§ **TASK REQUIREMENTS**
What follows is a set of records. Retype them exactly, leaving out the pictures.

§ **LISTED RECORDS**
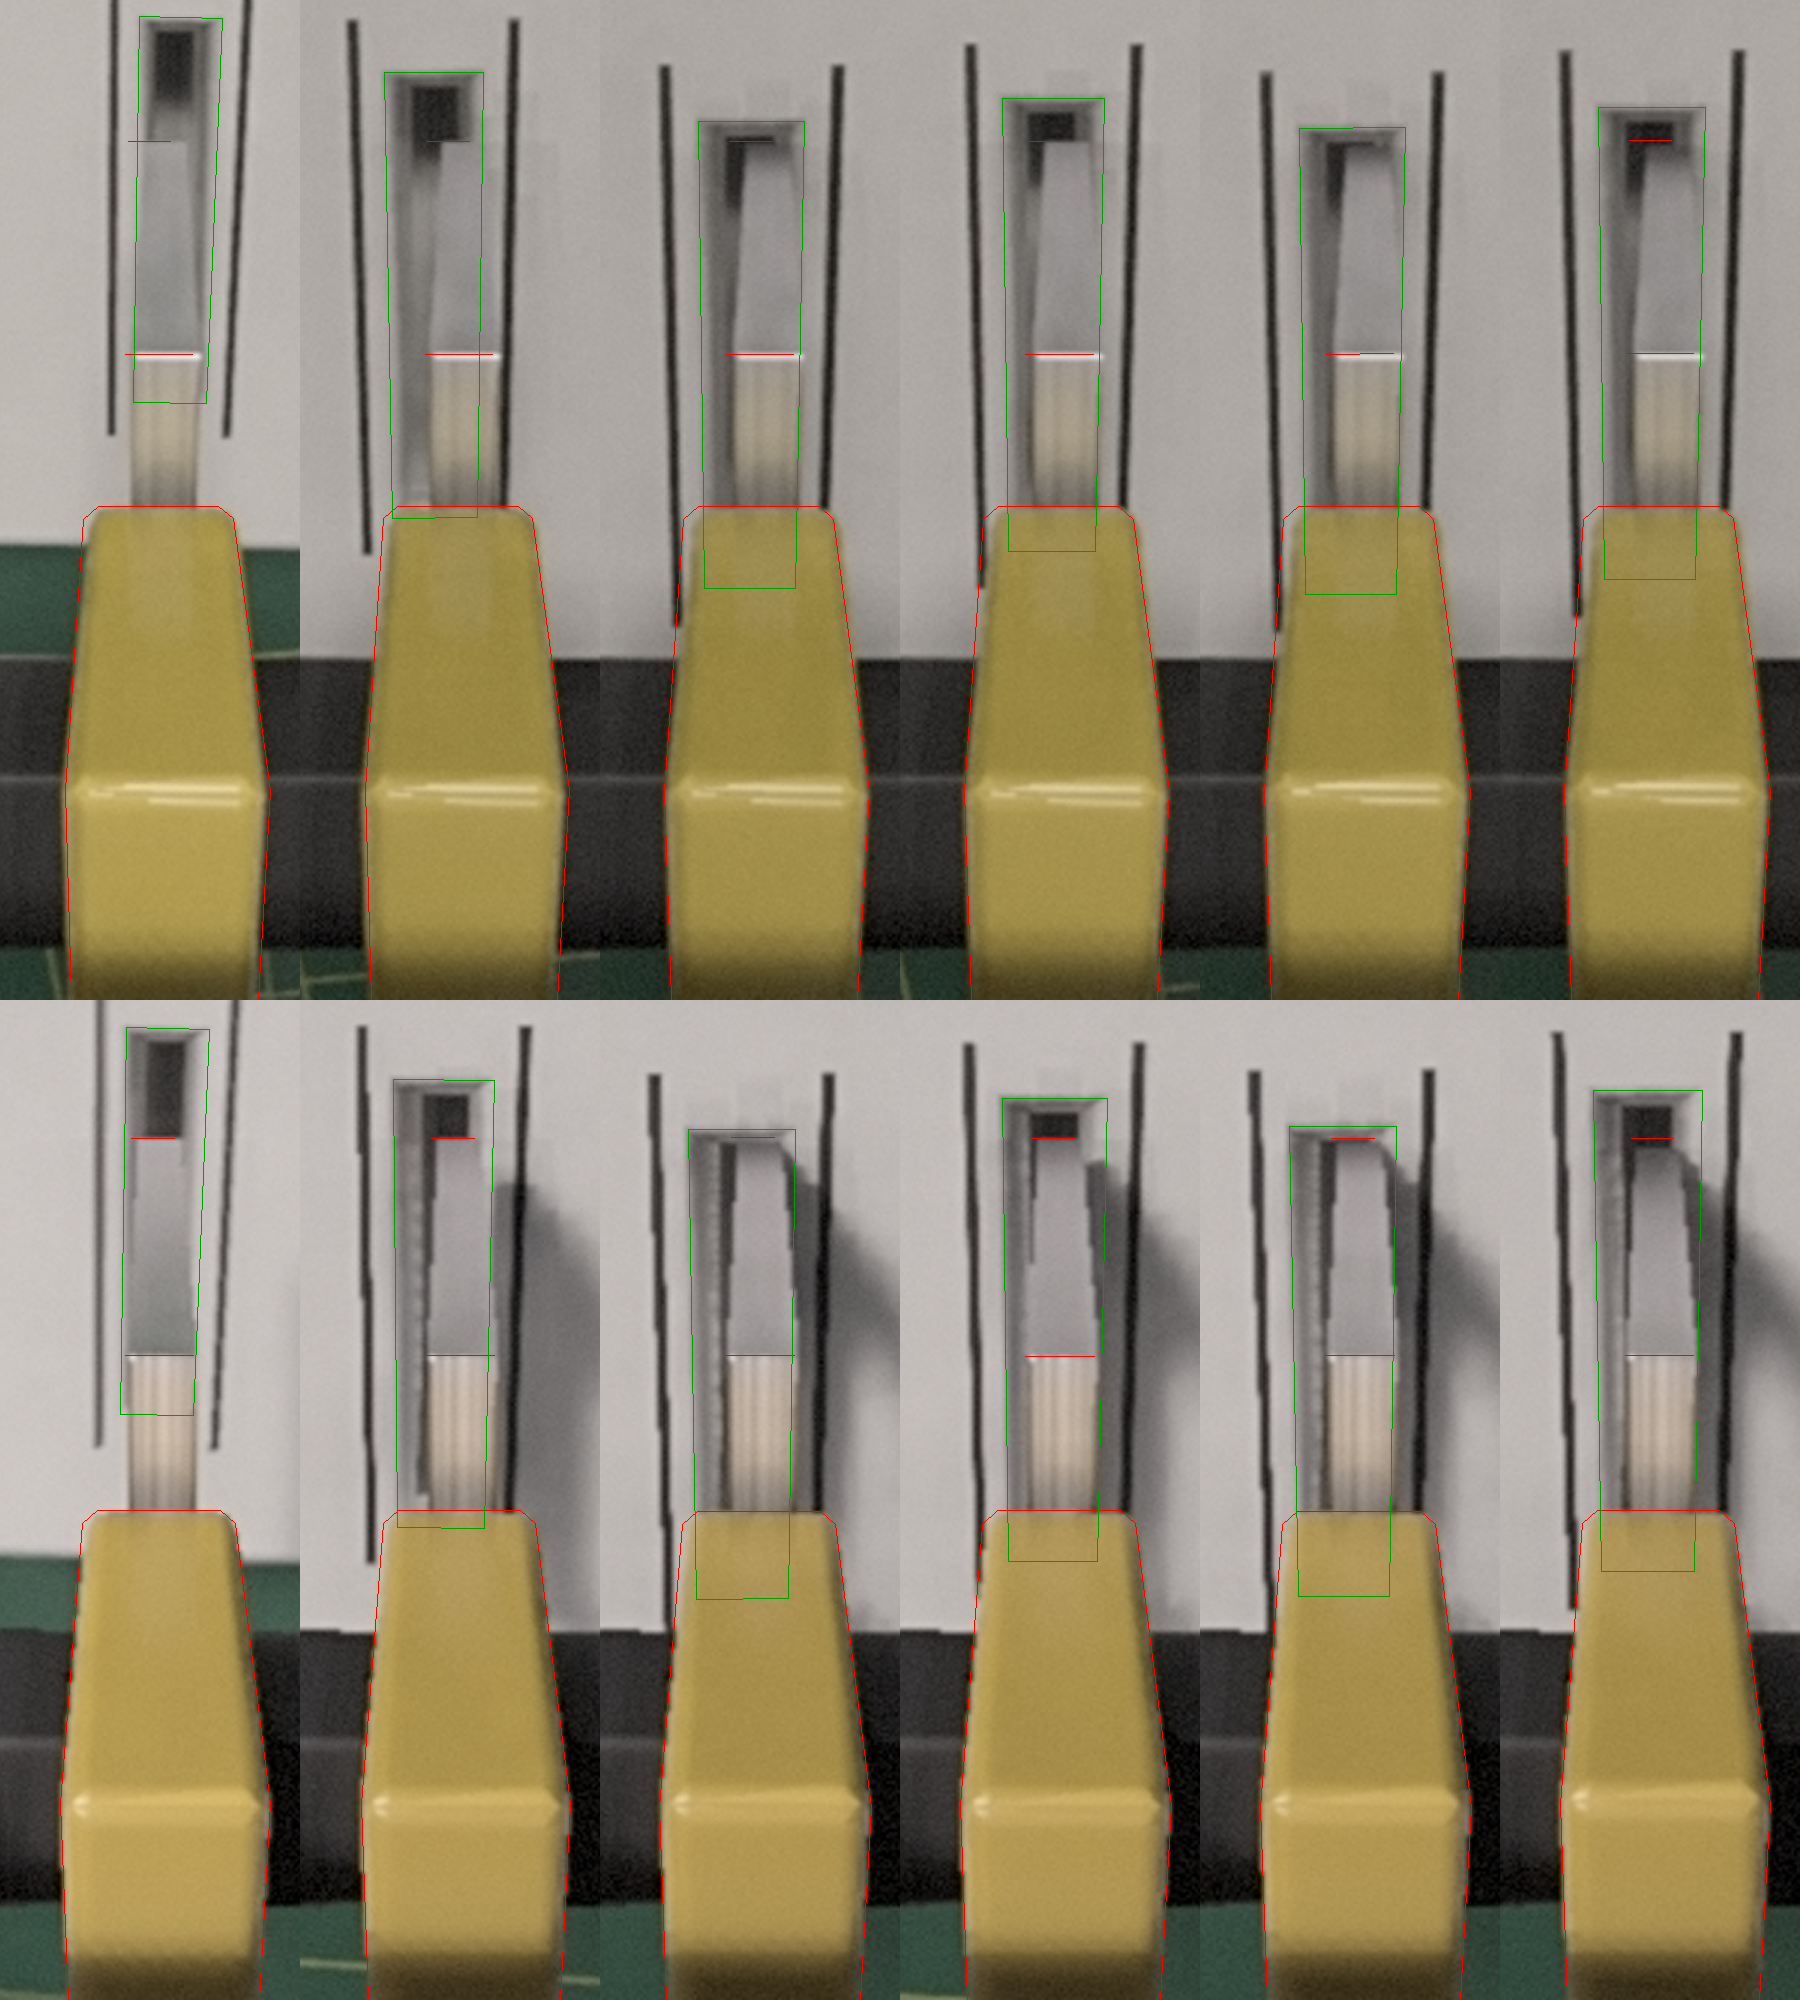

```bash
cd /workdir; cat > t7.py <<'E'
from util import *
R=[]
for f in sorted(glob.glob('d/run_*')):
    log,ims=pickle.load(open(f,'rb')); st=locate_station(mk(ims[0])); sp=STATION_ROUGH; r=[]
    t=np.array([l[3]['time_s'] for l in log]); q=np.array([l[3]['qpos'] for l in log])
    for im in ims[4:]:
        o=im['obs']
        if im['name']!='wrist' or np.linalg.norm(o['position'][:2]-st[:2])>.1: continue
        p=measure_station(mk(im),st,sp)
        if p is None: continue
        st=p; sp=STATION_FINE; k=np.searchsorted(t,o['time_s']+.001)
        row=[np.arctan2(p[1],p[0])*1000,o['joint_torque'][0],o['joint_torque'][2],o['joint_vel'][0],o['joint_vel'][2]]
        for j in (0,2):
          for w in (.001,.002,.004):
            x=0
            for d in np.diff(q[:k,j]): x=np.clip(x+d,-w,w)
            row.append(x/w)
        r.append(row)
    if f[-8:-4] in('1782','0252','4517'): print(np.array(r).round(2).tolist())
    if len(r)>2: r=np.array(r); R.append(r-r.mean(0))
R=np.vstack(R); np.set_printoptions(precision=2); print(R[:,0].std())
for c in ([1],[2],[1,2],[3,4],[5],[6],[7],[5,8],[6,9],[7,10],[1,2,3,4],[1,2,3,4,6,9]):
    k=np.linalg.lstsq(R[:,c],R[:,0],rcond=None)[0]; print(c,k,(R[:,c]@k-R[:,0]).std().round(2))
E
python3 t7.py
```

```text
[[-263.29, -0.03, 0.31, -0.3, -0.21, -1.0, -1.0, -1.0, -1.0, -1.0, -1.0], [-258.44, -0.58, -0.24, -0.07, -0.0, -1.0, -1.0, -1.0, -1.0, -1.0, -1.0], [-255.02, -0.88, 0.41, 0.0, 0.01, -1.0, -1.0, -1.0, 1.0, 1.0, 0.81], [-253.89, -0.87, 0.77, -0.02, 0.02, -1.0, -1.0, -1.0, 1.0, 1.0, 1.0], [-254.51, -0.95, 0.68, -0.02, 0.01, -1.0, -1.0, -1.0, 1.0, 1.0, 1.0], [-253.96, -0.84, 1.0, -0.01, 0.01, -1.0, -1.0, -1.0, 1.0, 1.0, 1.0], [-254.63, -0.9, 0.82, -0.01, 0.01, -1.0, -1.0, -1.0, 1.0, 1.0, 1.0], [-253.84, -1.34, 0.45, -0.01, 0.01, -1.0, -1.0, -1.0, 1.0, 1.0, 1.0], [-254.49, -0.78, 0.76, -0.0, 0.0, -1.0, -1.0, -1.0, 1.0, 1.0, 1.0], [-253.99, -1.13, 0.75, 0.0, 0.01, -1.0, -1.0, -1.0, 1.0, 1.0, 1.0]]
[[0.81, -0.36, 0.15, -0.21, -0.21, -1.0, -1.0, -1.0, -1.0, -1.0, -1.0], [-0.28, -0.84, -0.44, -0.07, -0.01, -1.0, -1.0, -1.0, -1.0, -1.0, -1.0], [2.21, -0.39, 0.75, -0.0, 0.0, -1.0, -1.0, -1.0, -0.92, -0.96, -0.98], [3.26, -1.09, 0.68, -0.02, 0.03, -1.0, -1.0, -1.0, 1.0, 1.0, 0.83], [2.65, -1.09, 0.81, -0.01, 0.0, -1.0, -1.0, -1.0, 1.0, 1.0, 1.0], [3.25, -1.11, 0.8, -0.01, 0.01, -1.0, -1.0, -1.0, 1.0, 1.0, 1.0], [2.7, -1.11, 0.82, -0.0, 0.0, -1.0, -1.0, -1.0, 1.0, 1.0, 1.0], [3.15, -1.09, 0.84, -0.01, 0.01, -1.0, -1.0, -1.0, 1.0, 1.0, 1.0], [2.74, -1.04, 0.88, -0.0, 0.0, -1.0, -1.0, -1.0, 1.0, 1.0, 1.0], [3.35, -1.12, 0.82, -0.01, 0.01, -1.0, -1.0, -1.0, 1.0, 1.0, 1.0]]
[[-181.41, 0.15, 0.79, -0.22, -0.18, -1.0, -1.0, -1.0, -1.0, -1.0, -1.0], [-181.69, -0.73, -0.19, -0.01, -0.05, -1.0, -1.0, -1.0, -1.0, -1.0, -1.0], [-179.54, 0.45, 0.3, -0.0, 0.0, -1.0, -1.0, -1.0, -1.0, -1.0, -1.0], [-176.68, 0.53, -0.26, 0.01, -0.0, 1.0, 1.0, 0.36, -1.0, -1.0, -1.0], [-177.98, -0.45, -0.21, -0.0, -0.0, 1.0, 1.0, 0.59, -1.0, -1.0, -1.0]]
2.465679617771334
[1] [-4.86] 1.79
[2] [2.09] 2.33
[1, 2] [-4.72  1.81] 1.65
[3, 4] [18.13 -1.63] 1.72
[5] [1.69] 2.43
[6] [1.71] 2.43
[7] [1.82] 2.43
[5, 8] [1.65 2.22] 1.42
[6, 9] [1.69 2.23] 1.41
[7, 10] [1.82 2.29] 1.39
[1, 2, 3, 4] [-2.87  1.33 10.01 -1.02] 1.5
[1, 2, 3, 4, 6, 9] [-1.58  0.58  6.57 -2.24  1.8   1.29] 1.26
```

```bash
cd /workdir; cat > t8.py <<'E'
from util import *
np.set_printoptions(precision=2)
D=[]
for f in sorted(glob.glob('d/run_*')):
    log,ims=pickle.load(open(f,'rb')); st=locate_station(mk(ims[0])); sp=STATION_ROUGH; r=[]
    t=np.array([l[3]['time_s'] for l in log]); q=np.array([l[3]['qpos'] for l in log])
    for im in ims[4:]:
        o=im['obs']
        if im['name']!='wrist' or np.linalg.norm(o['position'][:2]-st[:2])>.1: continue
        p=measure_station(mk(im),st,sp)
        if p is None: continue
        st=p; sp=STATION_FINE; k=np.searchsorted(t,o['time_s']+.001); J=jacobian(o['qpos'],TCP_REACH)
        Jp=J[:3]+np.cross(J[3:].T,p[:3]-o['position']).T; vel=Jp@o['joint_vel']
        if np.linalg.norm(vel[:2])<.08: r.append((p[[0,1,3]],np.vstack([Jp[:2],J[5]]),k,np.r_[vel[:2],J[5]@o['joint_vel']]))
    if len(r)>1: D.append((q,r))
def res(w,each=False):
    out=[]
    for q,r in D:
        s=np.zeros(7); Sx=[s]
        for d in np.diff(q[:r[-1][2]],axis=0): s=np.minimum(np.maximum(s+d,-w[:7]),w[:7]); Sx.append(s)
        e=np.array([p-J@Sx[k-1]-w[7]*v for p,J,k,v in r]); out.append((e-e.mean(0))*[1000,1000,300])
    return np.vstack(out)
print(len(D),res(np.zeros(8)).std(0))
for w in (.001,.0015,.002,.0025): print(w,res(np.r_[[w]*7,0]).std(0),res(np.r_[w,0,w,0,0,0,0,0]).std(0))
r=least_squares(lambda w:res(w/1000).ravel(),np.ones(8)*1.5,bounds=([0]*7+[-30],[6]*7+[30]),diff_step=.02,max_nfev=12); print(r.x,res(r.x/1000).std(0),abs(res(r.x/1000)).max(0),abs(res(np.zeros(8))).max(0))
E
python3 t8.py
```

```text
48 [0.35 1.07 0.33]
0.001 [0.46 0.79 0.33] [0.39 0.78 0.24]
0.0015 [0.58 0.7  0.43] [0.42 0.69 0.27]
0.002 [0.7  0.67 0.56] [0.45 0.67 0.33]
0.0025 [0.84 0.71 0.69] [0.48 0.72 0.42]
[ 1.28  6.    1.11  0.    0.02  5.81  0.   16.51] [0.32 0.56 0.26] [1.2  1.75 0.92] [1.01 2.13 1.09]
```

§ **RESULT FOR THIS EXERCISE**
```bash
cd /workdir; cat > t7.py <<'E'
from util import *
R=[]
for f in sorted(glob.glob('d/run_*')):
    log,ims=pickle.load(open(f,'rb')); st=locate_station(mk(ims[0])); sp=STATION_ROUGH; r=[]
    t=np.array([l[3]['time_s'] for l in log]); q=np.array([l[3]['qpos'] for l in log])
    for im in ims[4:]:
        o=im['obs']
        if im['name']!='wrist' or np.linalg.norm(o['position'][:2]-st[:2])>.1: continue
        p=measure_station(mk(im),st,sp)
        if p is None: continue
        st=p; sp=STATION_FINE; k=np.searchsorted(t,o['time_s']+.001)
        row=[np.arctan2(p[1],p[0])*1000,o['joint_torque'][0],o['joint_torque'][2],o['joint_vel'][0],o['joint_vel'][2]]
        for j in (0,2):
          for w in (.001,.002,.004):
            x=0
            for d in np.diff(q[:k,j]): x=np.clip(x+d,-w,w)
            row.append(x/w)
        r.append(row)
    if f[-8:-4] in('1782','0252','4517'): print(np.array(r).round(2).tolist())
    if len(r)>2: r=np.array(r); R.append(r-r.mean(0))
R=np.vstack(R); np.set_printoptions(precision=2); print(R[:,0].std())
for c in ([1],[2],[1,2],[3,4],[5],[6],[7],[5,8],[6,9],[7,10],[1,2,3,4],[1,2,3,4,6,9]):
    k=np.linalg.lstsq(R[:,c],R[:,0],rcond=None)[0]; print(c,k,(R[:,c]@k-R[:,0]).std().round(2))
E
python3 t7.py
```

```text
[[-263.29, -0.03, 0.31, -0.3, -0.21, -1.0, -1.0, -1.0, -1.0, -1.0, -1.0], [-258.44, -0.58, -0.24, -0.07, -0.0, -1.0, -1.0, -1.0, -1.0, -1.0, -1.0], [-255.02, -0.88, 0.41, 0.0, 0.01, -1.0, -1.0, -1.0, 1.0, 1.0, 0.81], [-253.89, -0.87, 0.77, -0.02, 0.02, -1.0, -1.0, -1.0, 1.0, 1.0, 1.0], [-254.51, -0.95, 0.68, -0.02, 0.01, -1.0, -1.0, -1.0, 1.0, 1.0, 1.0], [-253.96, -0.84, 1.0, -0.01, 0.01, -1.0, -1.0, -1.0, 1.0, 1.0, 1.0], [-254.63, -0.9, 0.82, -0.01, 0.01, -1.0, -1.0, -1.0, 1.0, 1.0, 1.0], [-253.84, -1.34, 0.45, -0.01, 0.01, -1.0, -1.0, -1.0, 1.0, 1.0, 1.0], [-254.49, -0.78, 0.76, -0.0, 0.0, -1.0, -1.0, -1.0, 1.0, 1.0, 1.0], [-253.99, -1.13, 0.75, 0.0, 0.01, -1.0, -1.0, -1.0, 1.0, 1.0, 1.0]]
[[0.81, -0.36, 0.15, -0.21, -0.21, -1.0, -1.0, -1.0, -1.0, -1.0, -1.0], [-0.28, -0.84, -0.44, -0.07, -0.01, -1.0, -1.0, -1.0, -1.0, -1.0, -1.0], [2.21, -0.39, 0.75, -0.0, 0.0, -1.0, -1.0, -1.0, -0.92, -0.96, -0.98], [3.26, -1.09, 0.68, -0.02, 0.03, -1.0, -1.0, -1.0, 1.0, 1.0, 0.83], [2.65, -1.09, 0.81, -0.01, 0.0, -1.0, -1.0, -1.0, 1.0, 1.0, 1.0], [3.25, -1.11, 0.8, -0.01, 0.01, -1.0, -1.0, -1.0, 1.0, 1.0, 1.0], [2.7, -1.11, 0.82, -0.0, 0.0, -1.0, -1.0, -1.0, 1.0, 1.0, 1.0], [3.15, -1.09, 0.84, -0.01, 0.01, -1.0, -1.0, -1.0, 1.0, 1.0, 1.0], [2.74, -1.04, 0.88, -0.0, 0.0, -1.0, -1.0, -1.0, 1.0, 1.0, 1.0], [3.35, -1.12, 0.82, -0.01, 0.01, -1.0, -1.0, -1.0, 1.0, 1.0, 1.0]]
[[-181.41, 0.15, 0.79, -0.22, -0.18, -1.0, -1.0, -1.0, -1.0, -1.0, -1.0], [-181.69, -0.73, -0.19, -0.01, -0.05, -1.0, -1.0, -1.0, -1.0, -1.0, -1.0], [-179.54, 0.45, 0.3, -0.0, 0.0, -1.0, -1.0, -1.0, -1.0, -1.0, -1.0], [-176.68, 0.53, -0.26, 0.01, -0.0, 1.0, 1.0, 0.36, -1.0, -1.0, -1.0], [-177.98, -0.45, -0.21, -0.0, -0.0, 1.0, 1.0, 0.59, -1.0, -1.0, -1.0]]
2.465679617771334
[1] [-4.86] 1.79
[2] [2.09] 2.33
[1, 2] [-4.72  1.81] 1.65
[3, 4] [18.13 -1.63] 1.72
[5] [1.69] 2.43
[6] [1.71] 2.43
[7] [1.82] 2.43
[5, 8] [1.65 2.22] 1.42
[6, 9] [1.69 2.23] 1.41
[7, 10] [1.82 2.29] 1.39
[1, 2, 3, 4] [-2.87  1.33 10.01 -1.02] 1.5
[1, 2, 3, 4, 6, 9] [-1.58  0.58  6.57 -2.24  1.8   1.29] 1.26
```

```bash
cd /workdir; cat > t8.py <<'E'
from util import *
np.set_printoptions(precision=2)
D=[]
for f in sorted(glob.glob('d/run_*')):
    log,ims=pickle.load(open(f,'rb')); st=locate_station(mk(ims[0])); sp=STATION_ROUGH; r=[]
    t=np.array([l[3]['time_s'] for l in log]); q=np.array([l[3]['qpos'] for l in log])
    for im in ims[4:]:
        o=im['obs']
        if im['name']!='wrist' or np.linalg.norm(o['position'][:2]-st[:2])>.1: continue
        p=measure_station(mk(im),st,sp)
        if p is None: continue
        st=p; sp=STATION_FINE; k=np.searchsorted(t,o['time_s']+.001); J=jacobian(o['qpos'],TCP_REACH)
        Jp=J[:3]+np.cross(J[3:].T,p[:3]-o['position']).T; vel=Jp@o['joint_vel']
        if np.linalg.norm(vel[:2])<.08: r.append((p[[0,1,3]],np.vstack([Jp[:2],J[5]]),k,np.r_[vel[:2],J[5]@o['joint_vel']]))
    if len(r)>1: D.append((q,r))
def res(w,each=False):
    out=[]
    for q,r in D:
        s=np.zeros(7); Sx=[s]
        for d in np.diff(q[:r[-1][2]],axis=0): s=np.minimum(np.maximum(s+d,-w[:7]),w[:7]); Sx.append(s)
        e=np.array([p-J@Sx[k-1]-w[7]*v for p,J,k,v in r]); out.append((e-e.mean(0))*[1000,1000,300])
    return np.vstack(out)
print(len(D),res(np.zeros(8)).std(0))
for w in (.001,.0015,.002,.0025): print(w,res(np.r_[[w]*7,0]).std(0),res(np.r_[w,0,w,0,0,0,0,0]).std(0))
r=least_squares(lambda w:res(w/1000).ravel(),np.ones(8)*1.5,bounds=([0]*7+[-30],[6]*7+[30]),diff_step=.02,max_nfev=12); print(r.x,res(r.x/1000).std(0),abs(res(r.x/1000)).max(0),abs(res(np.zeros(8))).max(0))
E
python3 t8.py
```

```text
48 [0.35 1.07 0.33]
0.001 [0.46 0.79 0.33] [0.39 0.78 0.24]
0.0015 [0.58 0.7  0.43] [0.42 0.69 0.27]
0.002 [0.7  0.67 0.56] [0.45 0.67 0.33]
0.0025 [0.84 0.71 0.69] [0.48 0.72 0.42]
[ 1.28  6.    1.11  0.    0.02  5.81  0.   16.51] [0.32 0.56 0.26] [1.2  1.75 0.92] [1.01 2.13 1.09]
```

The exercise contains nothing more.